I began to question everything
Was it fair to say that I had given birth, when really, what I had done was lay on a table while someone else did all the work? My OB told me that I would likely have to have a c-section again for any future babies, so I probably wouldn’t ever know what it was like to push a baby out of my body.
I felt like I didn’t really have a baby, I had surgery. And it didn’t even make sense to me that she was the one in my tummy, kicking away for almost a full year.
I was pregnant, and then I wasn’t.
I felt sick and nauseous and exhausted for nine months and then I had an operation and 30 minutes later, someone handed me a baby. There was such a disconnect there, and I felt like my body had failed me and her. It broke my heart.
When you’re pregnant, a lot of people tell you that “your body was made for this.” Mine wasn’t. What did that make me?
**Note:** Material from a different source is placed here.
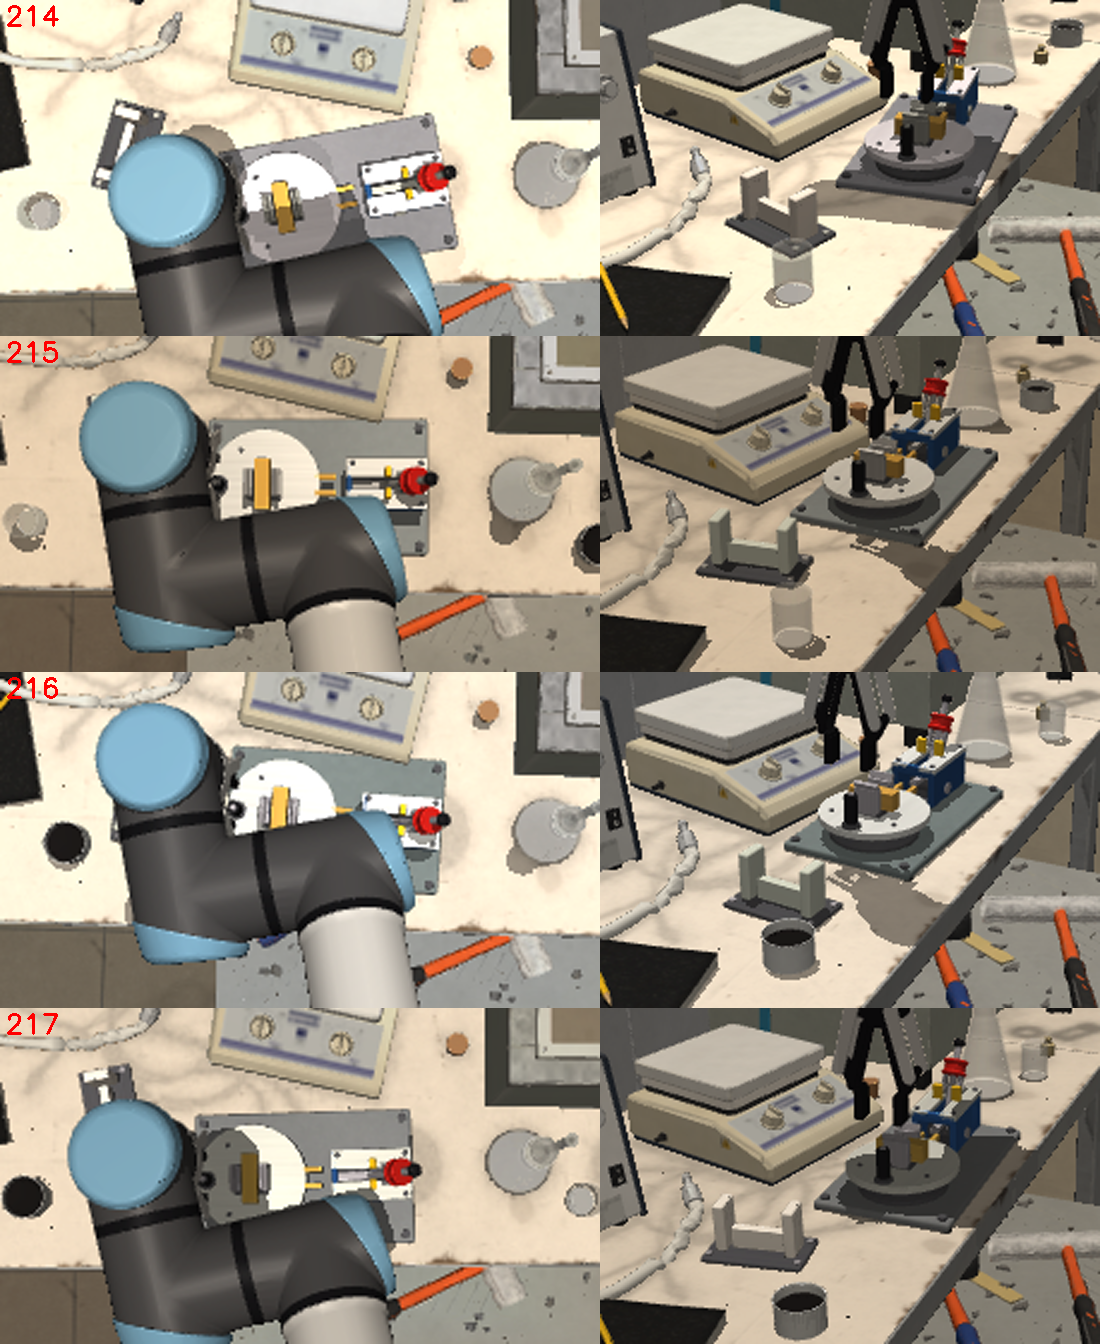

It took some time to process it all
Slowly but surely I began to recognize that I had a healthy, beautiful baby, and that mattered so much more than her actual birth. I may not have pushed her out of my body, but I was the strong woman who was cut open while wide awake in the middle of a pandemic. My abs had been sliced, my organs were slightly rearranged, and I had healed. I didn’t witness the first 30 minutes of her life, but I have been there for every single minute since then.
Penelope is four months old now, and it’s taken me this long to truly find peace with the way that she came into the world. But now, I know that it doesn’t matter how this smart, pretty, brave little soul made her way here. All that matters is that she is here, and I get to be her mom. The journey was the hardest thing I’ve ever done, but the destination was worth it.